Each alternative is a instance of a class derived from "basic-target". The "basic-target.generate" does several things that are always should be done:

  • Determines what properties should be used for building the target. This includes looking at requested properties, requirements, and usage requirements of all sources.

  • Builds all sources

  • Computes the usage requirements which should be passes back.

For the real work of constructing virtual target, a new method "construct" is called.

The "construct" method can be implemented in any way by classes derived from "basic-target", but one specific derived class plays the central role -- "typed-target". That class holds the desired type of file to be produces, and calls the generators modules to do the job.

This means that a specific metatarget subclass may avoid using generators at all. However, this is deprecated and we're trying to eliminate all such subsclasses at the moment.

Note that the build/targets.jam file contains an UML diagram which might help.

Virtual targets

Virtual targets correspond to the atomic things which can be updated. Each virtual target can be assigned an updating action -- instance of the action class. The action class, in turn, contains a list of source targets, properties, and a name of bjam action block which should be executed.

We try hard to never create equal instances of the virtual-target class. Each code which creates virtual targets passes them though the virtual-target.register function, which detects if a target with the same name, sources, and properties was created. In that case, existing target is returned.

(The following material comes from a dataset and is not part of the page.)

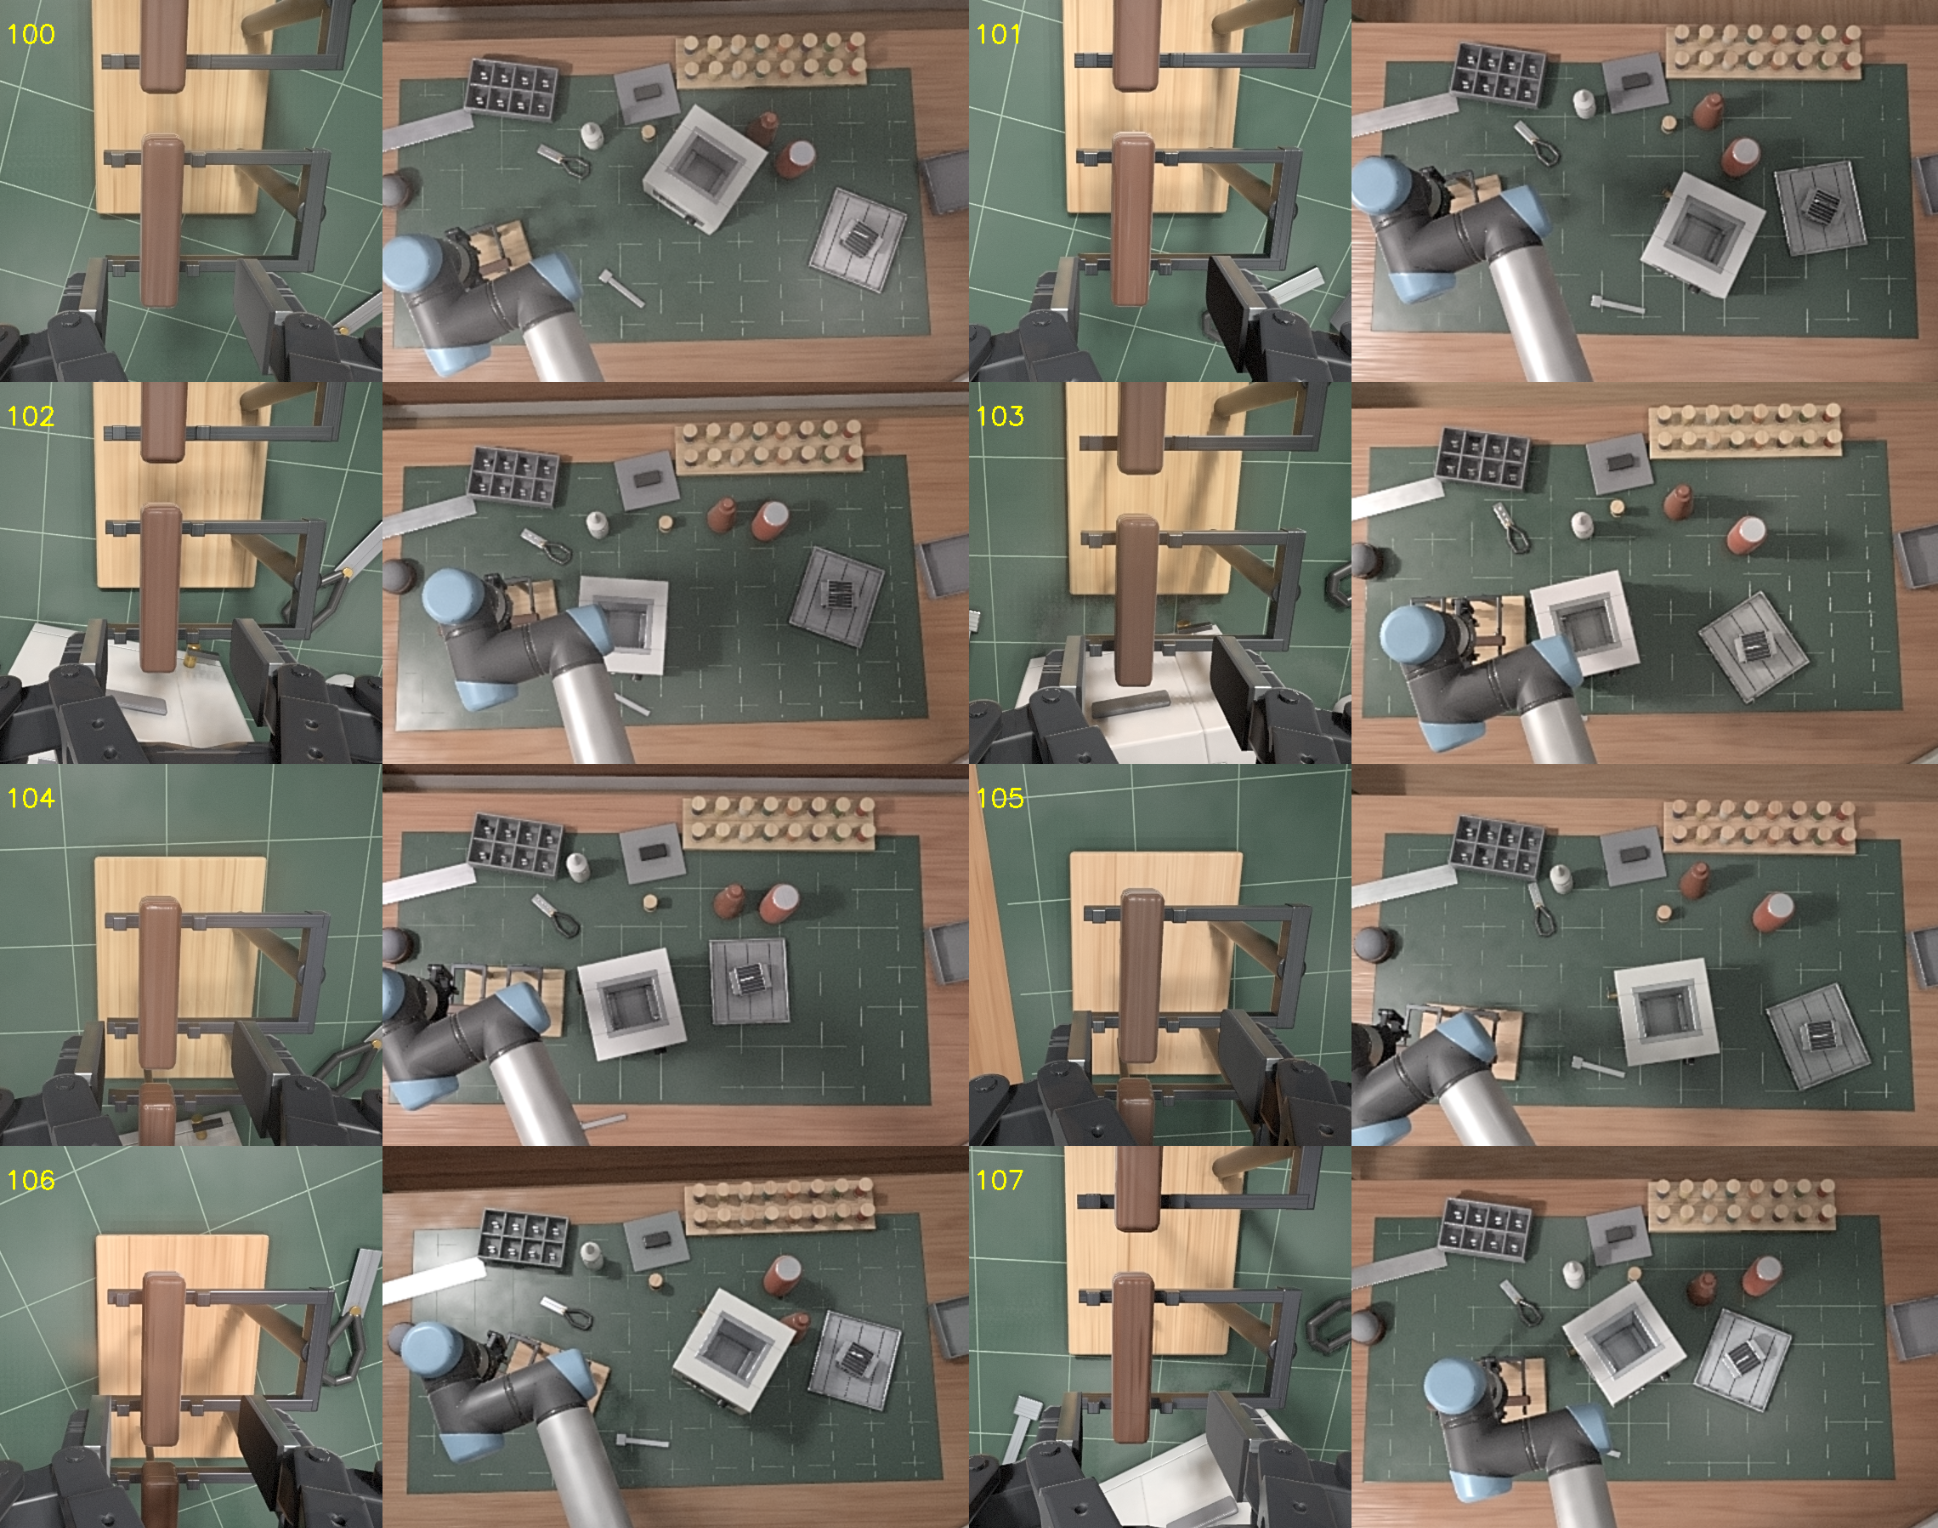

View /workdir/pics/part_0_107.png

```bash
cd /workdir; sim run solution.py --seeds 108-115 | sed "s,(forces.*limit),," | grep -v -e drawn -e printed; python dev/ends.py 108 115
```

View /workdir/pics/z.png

When all virtual targets are produced, they are "actualized". This means that the real file names are computed, and the commands that should be run are generated. This is done by the virtual-target.actualize method and the action.actualize methods. The first is conceptually simple, while the second need additional explanation. The commands in bjam are generated in two-stage process. First, a rule with the appropriate name (for example "gcc.compile") is called and is given the names of targets. The rule sets some variables, like "OPTIONS". After that, the command string is taken, and variable are substitutes, so use of OPTIONS inside the command string become the real compile options.

Boost.Build added a third stage to simplify things. It's now possible to automatically convert properties to appropriate assignments to variables. For example, <debug-symbols>on would add "-g" to the OPTIONS variable, without requiring to manually add this logic to gcc.compile. This functionality is part of the "toolset" module.

Note that the build/virtual-targets.jam file contains an UML diagram which might help.

Above, we noted that metatargets are built with a set of properties. That set is represented with the property-set class. An important point is that handling of property sets can get very expensive. For that reason, we make sure that for each set of (name, value) pairs only one property-set instance is created. The property-set uses extensive caching for all operation, so most work is avoided. The property-set.create is the factory function which should be used to create instances of the property-set class.